Adee, a corrections deputy at Hillsborough County Jail, was with seven others on the morning of Jan. 24 at the home of a friend, Hillsborough County Fire Rescue firefighter Scott Radford. They had brought a cache of guns, including handguns, shotguns and an assault rifle.

They fired at targets on a 4-foot-tall berm in Radford’s backyard. Adee said he fired his .40-caliber handgun and no other firearms.

“An investigation revealed that several rounds accidentally struck and damaged a private citizen’s residence located down range,” the report says. “Deputy Adee’s act of discharging a weapon under such circumstances was unsafe and imprudent.”

The 194-page internal affairs report says Adee waived a review board hearing and accepted the discipline. The one-day suspension was at the low end of potential sanctions, which could have resulted in dismissal. The department has suspended 17 individuals for unsafe storage, handling and use of weapons, each for one day.

The investigation did not find Adee committed the misdemeanor count of discharging a firearm in public.

Some of the bullets, including at least one from the assault rifle, zipped over the berm, traveled 200 yards through the woods and hit the home of Dawn Bryan, a single mother of 13 children, most of them adopted. Bryan said one round shattered a window above a baby’s crib and others hit the back wall and the cage around a swimming pool.

She said most of her children were with relatives that morning and no one was hurt.

Bryan, reached late Monday afternoon, said she was shocked to learn of the discipline.

“One day of them shooting cost me” thousands, she said. A “one-day suspension cost him what, 80 bucks?”

She said none of the damage has been repaired because she can’t afford to get it fixed.

“It’s sad,” she said."I think we were told that Adee was going to stand up and help pay for my window. We’ve sent certified letters to Scott (Radford), and none of it has been fixed.”

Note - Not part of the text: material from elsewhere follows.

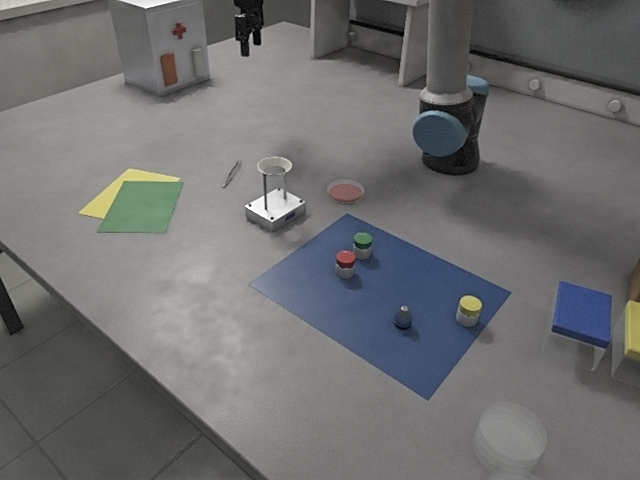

Deputies were called and took statements, but after compiling a 198-page criminal report, never brought charges. Investigators and prosecutors said that because the firearms were being passed around, there was no way to determine who fired the shots that struck Bryan’s home.

The criminal report was released in April, and the internal affairs probe was made public Monday.

In a transcribed interview with a detective conducting the criminal investigation, Adee said: “I never knew we hit their residence. We were shooting at the berm. We did not intend to shoot at the residence. I feel bad that all of this has happened.”

Through the sheriff’s office, Adee declined a request for an interview on Monday.

Radford told an investigator he had no idea the bullets he and his friends were firing were hitting Bryan’s house.

“I will pay for all the damage,” he said in an interview. “We did not intend to shoot their residence. It was a mistake.”

The sheriff’s report estimated damage to the home at $1,500; Bryan says that figure could be more than $3,000.

Bryan said she thinks the department has covered for one of its own. Adee is the son of Hillsborough County sheriff’s Maj. Paul Adee, an administrator at the jail.

“No one has stood up,” Bryan said. “No one has apologized. He gets a one-day suspension. That’s a joke. I’m just so sick of it. Frustrated and sick of it.”